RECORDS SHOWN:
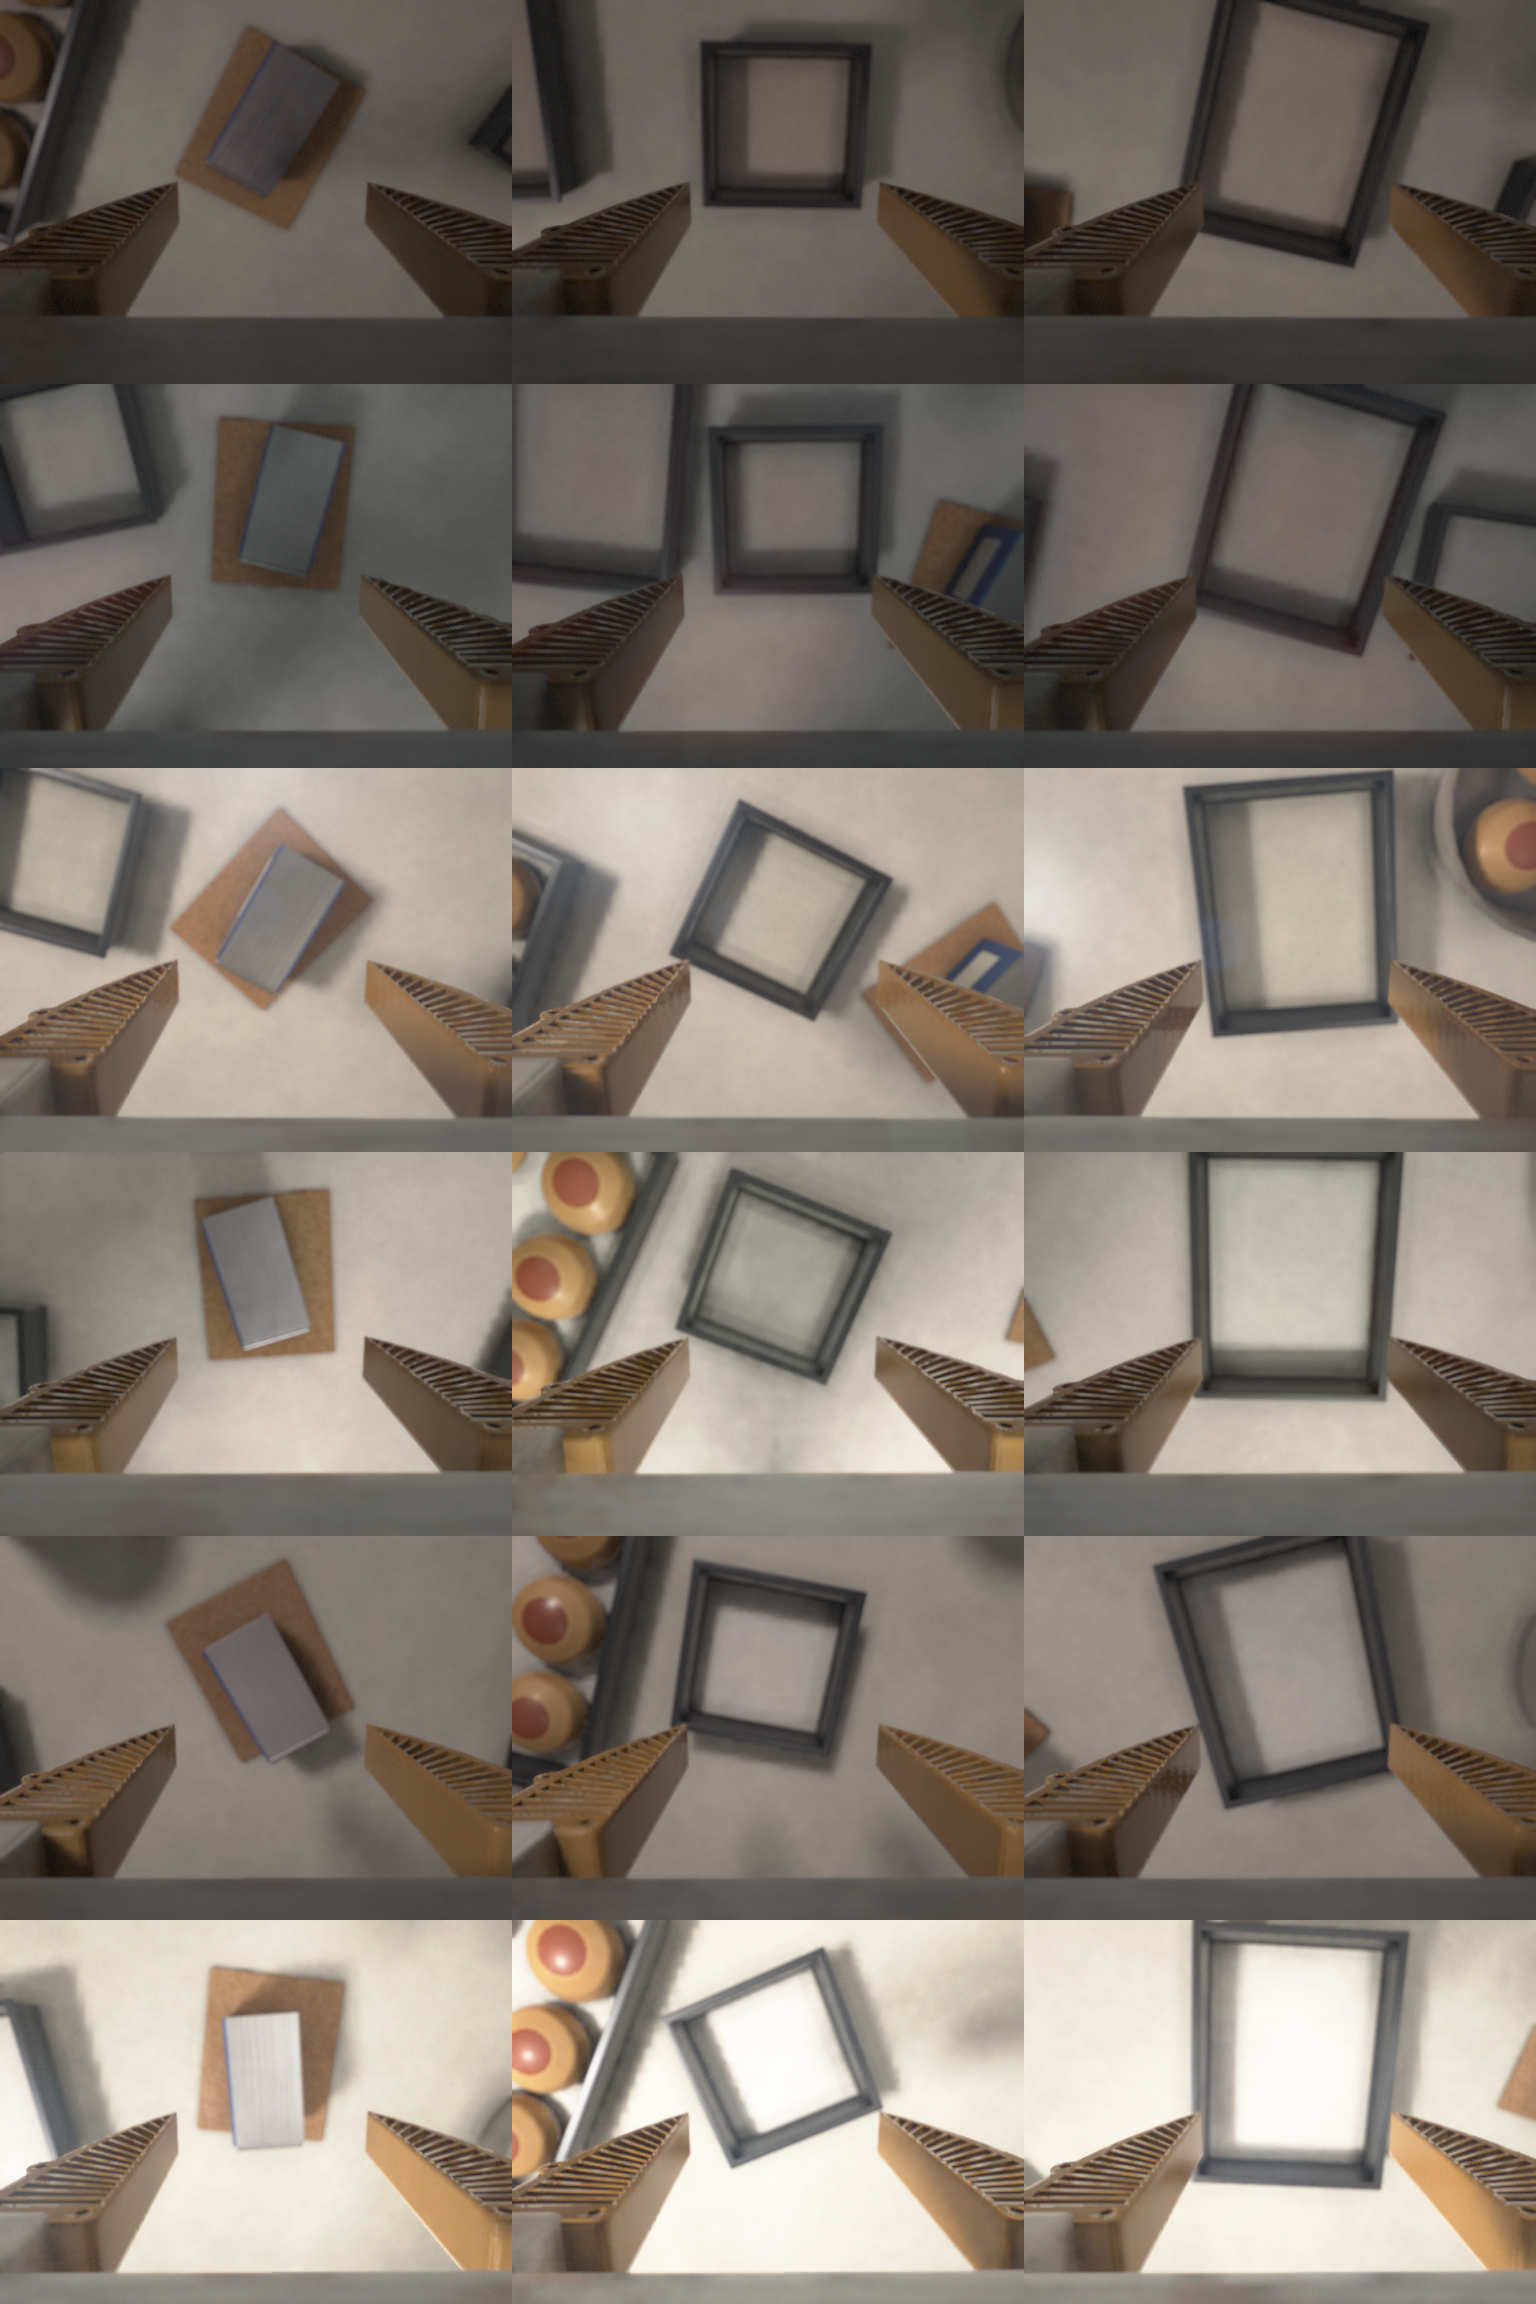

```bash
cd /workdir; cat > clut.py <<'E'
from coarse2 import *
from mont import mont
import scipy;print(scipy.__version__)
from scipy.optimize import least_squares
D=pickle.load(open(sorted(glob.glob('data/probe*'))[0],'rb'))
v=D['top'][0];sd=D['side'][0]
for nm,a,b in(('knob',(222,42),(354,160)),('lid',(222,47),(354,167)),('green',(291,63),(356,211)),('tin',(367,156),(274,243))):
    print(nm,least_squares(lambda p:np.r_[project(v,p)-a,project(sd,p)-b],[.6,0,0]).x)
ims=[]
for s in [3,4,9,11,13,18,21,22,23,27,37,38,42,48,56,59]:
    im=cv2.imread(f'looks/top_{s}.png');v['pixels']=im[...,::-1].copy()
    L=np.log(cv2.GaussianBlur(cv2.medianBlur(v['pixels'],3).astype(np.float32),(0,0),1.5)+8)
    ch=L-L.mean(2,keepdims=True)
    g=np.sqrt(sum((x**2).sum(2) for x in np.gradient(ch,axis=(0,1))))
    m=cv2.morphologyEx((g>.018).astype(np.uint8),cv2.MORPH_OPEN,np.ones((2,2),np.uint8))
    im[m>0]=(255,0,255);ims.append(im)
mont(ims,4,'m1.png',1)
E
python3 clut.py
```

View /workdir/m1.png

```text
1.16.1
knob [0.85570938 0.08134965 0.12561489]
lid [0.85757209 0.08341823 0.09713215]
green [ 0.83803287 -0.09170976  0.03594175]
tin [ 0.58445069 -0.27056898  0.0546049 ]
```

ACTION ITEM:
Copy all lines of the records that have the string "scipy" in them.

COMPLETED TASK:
import scipy;print(scipy.__version__)
from scipy.optimize import least_squares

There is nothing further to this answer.